Foster died on 29 October 1935. His obituary in The Times noted Foster's "profound and detailed knowledge of medieval Lincolnshire". As Frank Stenton wrote, "It is undoubtedly through the new materials which he made available to historians that Canon Foster contributed most to knowledge. But it should also be remembered that he saved innumerable documents from destruction or decay ... through him the records which illustrate [Lincolnshire's] past have become part of the fabric of English history". Kathleen Major also described him as a "pioneering archivist".

== Bibliography ==
- Bennett, Nicholas, Wonderful to Behold: A Centenary History of the Lincoln Record Society, 1910–2010, Publications of the Lincoln Record Society, no. 100 (Woodbridge: Boydell and Brewer for the Lincoln Record Society, 2010).

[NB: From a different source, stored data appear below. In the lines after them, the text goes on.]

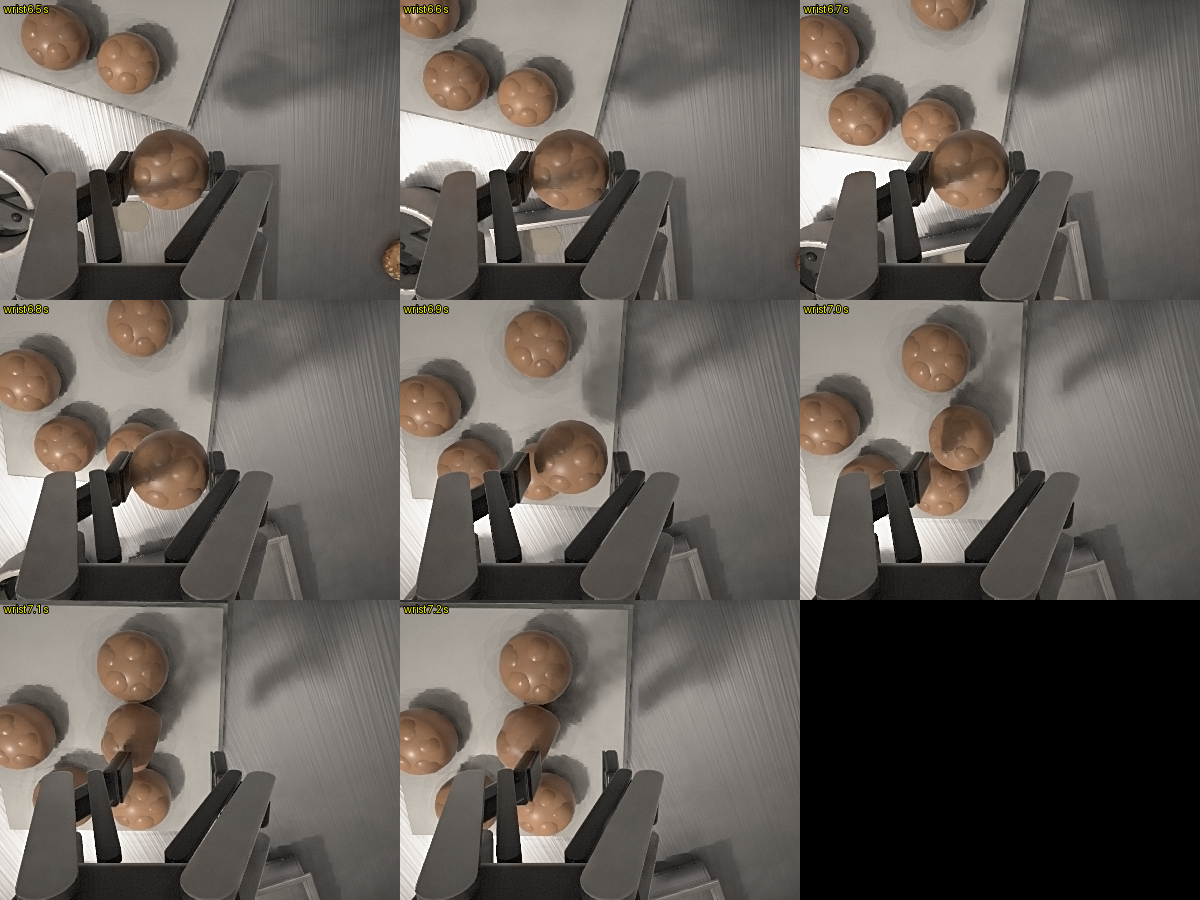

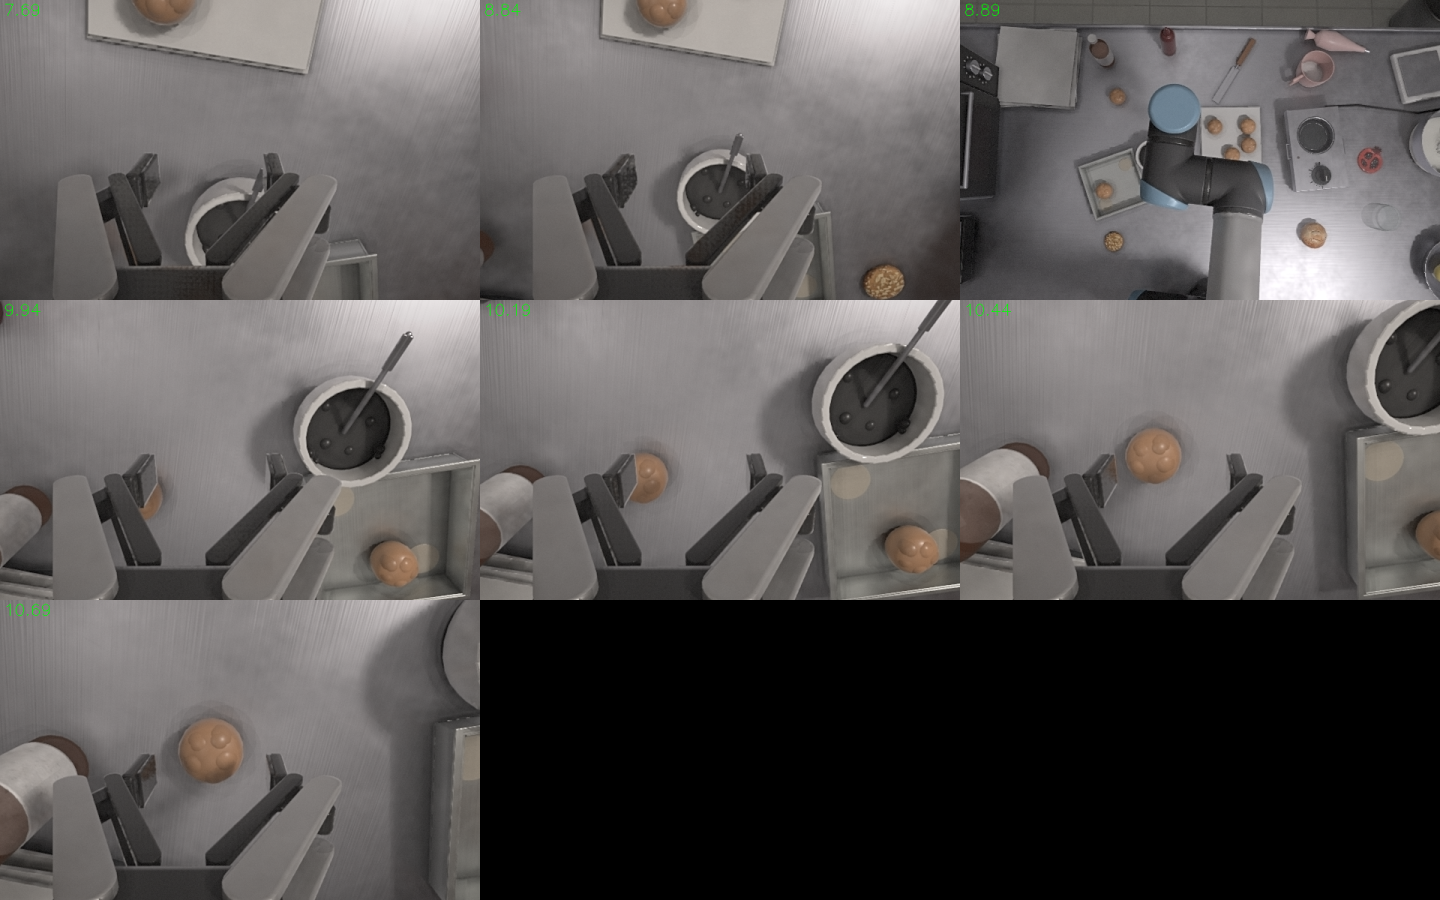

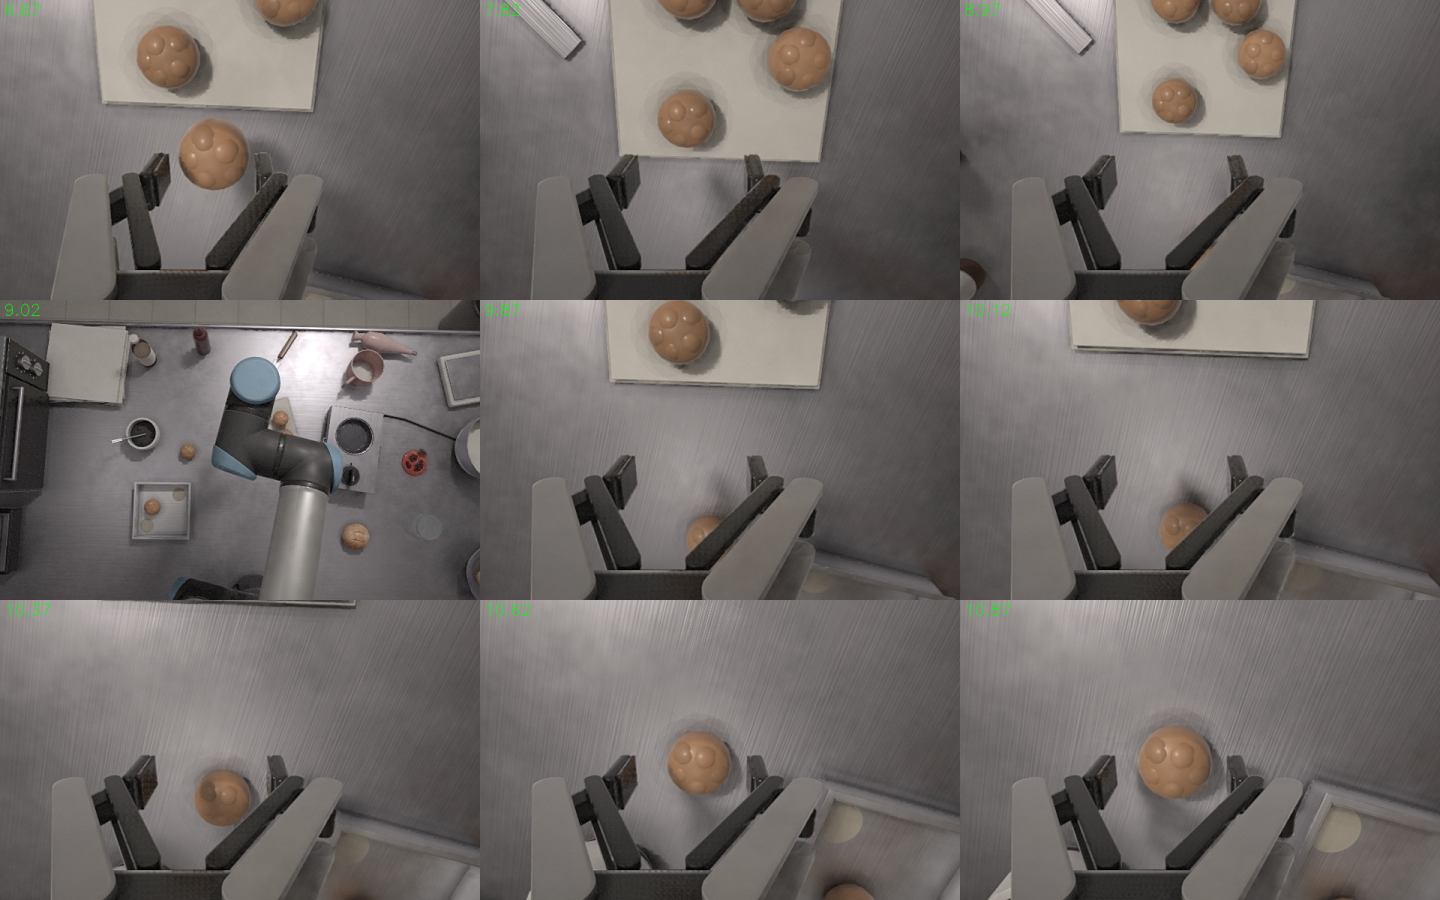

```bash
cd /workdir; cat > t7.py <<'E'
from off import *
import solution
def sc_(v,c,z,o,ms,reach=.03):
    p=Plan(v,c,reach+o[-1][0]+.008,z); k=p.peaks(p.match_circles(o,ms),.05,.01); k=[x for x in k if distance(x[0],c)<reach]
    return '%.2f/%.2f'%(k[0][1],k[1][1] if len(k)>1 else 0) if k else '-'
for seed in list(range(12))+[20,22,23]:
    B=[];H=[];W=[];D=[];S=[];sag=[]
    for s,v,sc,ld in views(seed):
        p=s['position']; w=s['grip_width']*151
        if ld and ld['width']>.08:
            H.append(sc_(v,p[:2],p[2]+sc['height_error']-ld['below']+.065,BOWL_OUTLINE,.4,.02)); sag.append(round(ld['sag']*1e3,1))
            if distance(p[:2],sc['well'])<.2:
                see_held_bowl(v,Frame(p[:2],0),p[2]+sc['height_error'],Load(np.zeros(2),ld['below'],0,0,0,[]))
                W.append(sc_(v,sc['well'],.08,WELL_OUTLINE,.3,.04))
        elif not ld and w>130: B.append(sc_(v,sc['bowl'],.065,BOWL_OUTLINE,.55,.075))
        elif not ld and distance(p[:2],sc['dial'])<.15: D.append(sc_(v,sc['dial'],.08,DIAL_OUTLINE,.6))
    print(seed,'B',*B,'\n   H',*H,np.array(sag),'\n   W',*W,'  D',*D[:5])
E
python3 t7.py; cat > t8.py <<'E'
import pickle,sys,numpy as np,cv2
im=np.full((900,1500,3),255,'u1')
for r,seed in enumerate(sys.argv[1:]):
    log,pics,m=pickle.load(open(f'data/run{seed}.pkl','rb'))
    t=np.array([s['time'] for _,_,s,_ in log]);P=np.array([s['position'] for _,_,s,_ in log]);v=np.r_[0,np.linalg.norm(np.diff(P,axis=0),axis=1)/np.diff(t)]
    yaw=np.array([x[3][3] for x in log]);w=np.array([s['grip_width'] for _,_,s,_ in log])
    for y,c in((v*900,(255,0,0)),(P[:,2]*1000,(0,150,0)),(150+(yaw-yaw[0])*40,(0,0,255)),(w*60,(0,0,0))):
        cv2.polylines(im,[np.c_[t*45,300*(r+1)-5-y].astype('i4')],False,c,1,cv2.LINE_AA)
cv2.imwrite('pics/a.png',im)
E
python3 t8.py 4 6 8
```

- Major, Kathleen, "Canon Charles Wilmer Foster, MA, Hon DLitt (Oxon), FSA: A Pioneer Archivist and Editor of Records", Archives, vol. 18 (1987), pp. 42–49.
- Stenton, F. M., "Charles Wilmer Foster", in C. W. Foster and Kathleen Major (ed.), The Registrum Antiquissimum of the Cathedral Church of Lincoln, vol. 4, Publications of the Lincoln Record Society, no. 32 (Hereford: Hereford Times Ltd for the Lincoln Record Society, 1937), pp. xi–xvi.